This year, BNIM’s sustainability group developed a clear, aspirational strategic action plan that looks towards the future and redoubles the firm’s commitment to sustainable design. Driven by metrics, our efforts mark a significant step towards updating our holistic sustainable goals to advance our practices on all of our projects, not just those working towards certification. As an extension of these efforts, I want to start to theorize a conceptual bridge to connect our work to the leading edge of sustainability through the notion of “liveliness.” Below are examples from the Living Building Challenge, illustrating lessons that can be learned from Living Buildings to contribute to BNIM’s on-going conversation about redesigning design.

The Living Building Challenge (LBC) is managed by the International Living Futures Institute (ILFI). It is the most rigorous building certification program in the world and arguably the most advanced measure of sustainability today. Based on proven performance rather than anticipated outcomes, it requires a project to generate more energy than it consumes, capture its water, and process its waste, all while addressing a host of complex design issues.(1) As a highly ambitious process, it is the perfect example of redesigning design.

The idea for LBC developed in the mid-1990s during an effort to produce the most advanced, sustainable building on the planet: the EPICenter for Montana State University (MSU), led by BNIM. The team purposely set out to rethink the way we design, build, operate and maintain buildings.(2) Though the project was never built, it was during the design process that the team, led by Bob Berkebile and Kath Williams (MSU), developed ideas that would become the LBC. Berkebile and BNIM team member Jason McLennan would advance these ideas through several articles in the coming years. In 2005, McLennan used the initial work to develop standards we now term Living Building Challenge. Subsequently, it has gone through four versions since its launch in 2006 with the most recent release this year. (3)

LBC asks us to imagine:

– What if every project was not merely less bad but truly regenerative? (4)

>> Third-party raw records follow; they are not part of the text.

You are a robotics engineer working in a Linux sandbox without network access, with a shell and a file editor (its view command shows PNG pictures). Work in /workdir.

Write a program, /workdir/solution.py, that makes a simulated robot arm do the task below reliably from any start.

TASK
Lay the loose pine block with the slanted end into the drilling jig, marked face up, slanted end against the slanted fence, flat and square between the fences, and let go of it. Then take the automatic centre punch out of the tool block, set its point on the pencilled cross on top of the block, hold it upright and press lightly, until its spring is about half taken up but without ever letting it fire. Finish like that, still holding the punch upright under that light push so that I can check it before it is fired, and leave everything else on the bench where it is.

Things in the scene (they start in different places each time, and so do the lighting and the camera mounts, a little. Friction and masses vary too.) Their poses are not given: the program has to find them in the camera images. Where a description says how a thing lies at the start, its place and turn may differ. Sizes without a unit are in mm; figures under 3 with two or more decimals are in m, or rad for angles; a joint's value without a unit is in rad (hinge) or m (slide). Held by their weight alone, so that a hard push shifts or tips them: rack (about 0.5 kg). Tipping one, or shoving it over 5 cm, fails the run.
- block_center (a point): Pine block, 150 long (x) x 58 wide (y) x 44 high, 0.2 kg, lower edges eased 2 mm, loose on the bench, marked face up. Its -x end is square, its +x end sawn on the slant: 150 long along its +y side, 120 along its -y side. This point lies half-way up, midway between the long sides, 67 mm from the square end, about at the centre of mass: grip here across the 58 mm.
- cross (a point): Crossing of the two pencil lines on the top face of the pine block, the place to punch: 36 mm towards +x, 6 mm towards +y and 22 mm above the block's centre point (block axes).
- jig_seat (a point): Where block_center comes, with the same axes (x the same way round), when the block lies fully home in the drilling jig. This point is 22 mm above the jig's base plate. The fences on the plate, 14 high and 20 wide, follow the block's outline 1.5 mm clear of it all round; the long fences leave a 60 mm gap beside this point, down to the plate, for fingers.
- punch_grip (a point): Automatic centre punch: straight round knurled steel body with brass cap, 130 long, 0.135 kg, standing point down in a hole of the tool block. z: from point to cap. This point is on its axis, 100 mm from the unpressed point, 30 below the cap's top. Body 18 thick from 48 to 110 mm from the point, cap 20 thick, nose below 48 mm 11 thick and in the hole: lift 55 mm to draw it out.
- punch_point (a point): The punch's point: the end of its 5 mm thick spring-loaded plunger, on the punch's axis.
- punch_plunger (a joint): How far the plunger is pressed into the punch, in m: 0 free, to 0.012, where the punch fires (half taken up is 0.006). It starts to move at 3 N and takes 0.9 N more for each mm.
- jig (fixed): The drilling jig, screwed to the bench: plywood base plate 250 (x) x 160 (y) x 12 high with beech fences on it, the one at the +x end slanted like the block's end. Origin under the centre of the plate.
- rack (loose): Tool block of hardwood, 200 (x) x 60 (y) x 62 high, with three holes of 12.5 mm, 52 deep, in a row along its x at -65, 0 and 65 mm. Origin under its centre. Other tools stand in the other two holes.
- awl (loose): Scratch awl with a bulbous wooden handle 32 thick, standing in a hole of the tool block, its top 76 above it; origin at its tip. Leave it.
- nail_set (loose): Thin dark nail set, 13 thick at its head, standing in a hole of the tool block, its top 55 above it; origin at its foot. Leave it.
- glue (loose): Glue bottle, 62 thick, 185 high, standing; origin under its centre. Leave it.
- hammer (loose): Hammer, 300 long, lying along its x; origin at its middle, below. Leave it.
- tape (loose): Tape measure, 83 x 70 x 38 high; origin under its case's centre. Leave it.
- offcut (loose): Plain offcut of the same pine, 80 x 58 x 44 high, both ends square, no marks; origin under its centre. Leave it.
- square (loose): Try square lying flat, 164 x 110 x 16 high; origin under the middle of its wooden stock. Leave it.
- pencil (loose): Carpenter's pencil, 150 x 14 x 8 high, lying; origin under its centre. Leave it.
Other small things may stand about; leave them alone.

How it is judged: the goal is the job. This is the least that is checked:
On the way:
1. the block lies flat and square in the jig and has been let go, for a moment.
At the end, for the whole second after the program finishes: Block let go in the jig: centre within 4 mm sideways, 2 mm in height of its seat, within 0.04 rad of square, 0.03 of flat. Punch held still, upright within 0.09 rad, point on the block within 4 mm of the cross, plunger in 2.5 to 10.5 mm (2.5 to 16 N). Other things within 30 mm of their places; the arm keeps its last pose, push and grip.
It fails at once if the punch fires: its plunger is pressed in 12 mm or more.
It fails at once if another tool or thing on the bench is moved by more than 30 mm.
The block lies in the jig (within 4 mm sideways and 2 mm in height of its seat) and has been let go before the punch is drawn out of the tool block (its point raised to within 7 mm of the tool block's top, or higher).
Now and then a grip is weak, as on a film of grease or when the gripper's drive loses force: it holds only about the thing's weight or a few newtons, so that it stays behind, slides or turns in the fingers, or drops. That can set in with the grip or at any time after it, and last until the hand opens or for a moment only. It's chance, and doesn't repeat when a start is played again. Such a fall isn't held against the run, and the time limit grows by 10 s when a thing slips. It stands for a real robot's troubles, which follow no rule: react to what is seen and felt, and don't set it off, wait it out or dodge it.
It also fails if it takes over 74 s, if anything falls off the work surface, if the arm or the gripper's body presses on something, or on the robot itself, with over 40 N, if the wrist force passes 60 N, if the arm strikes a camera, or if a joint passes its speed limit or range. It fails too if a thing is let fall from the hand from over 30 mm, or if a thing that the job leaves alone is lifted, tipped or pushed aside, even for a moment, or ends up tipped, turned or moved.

– What if every act of the project made the world a better place? (5)

In short, LBC demands holistic architecture, practices, and networks to be “act[s] of optimism” that seek a “revolutionary transformation” of design, industry, and politics of our built environment. (6)

The LBC, however, has not yet infiltrated mainstream practices. There are only 23 buildings in the world with Living Certification. In addition to this, the Institute recognized that there has been too little progress made toward addressing global warming, from which we are already experiencing adverse impacts. (7)

During this year’s Living Futures Conference in Seattle, the Institute discussed the urgent need to scale the program to increase its impact. To address this, they released a new certification, CORE, which is intended to act as a bridge to mainstream green building. While we are excited about this development, it is still out of reach for most clients and most of our projects do not yet involve Living or CORE certifications. However, this limitation should not be an excuse for complacency, but rather a call for action and it raises an important question:

In what ways can we re-theorize an alternative bridge outside of this system while qualitatively making sense of our everyday work?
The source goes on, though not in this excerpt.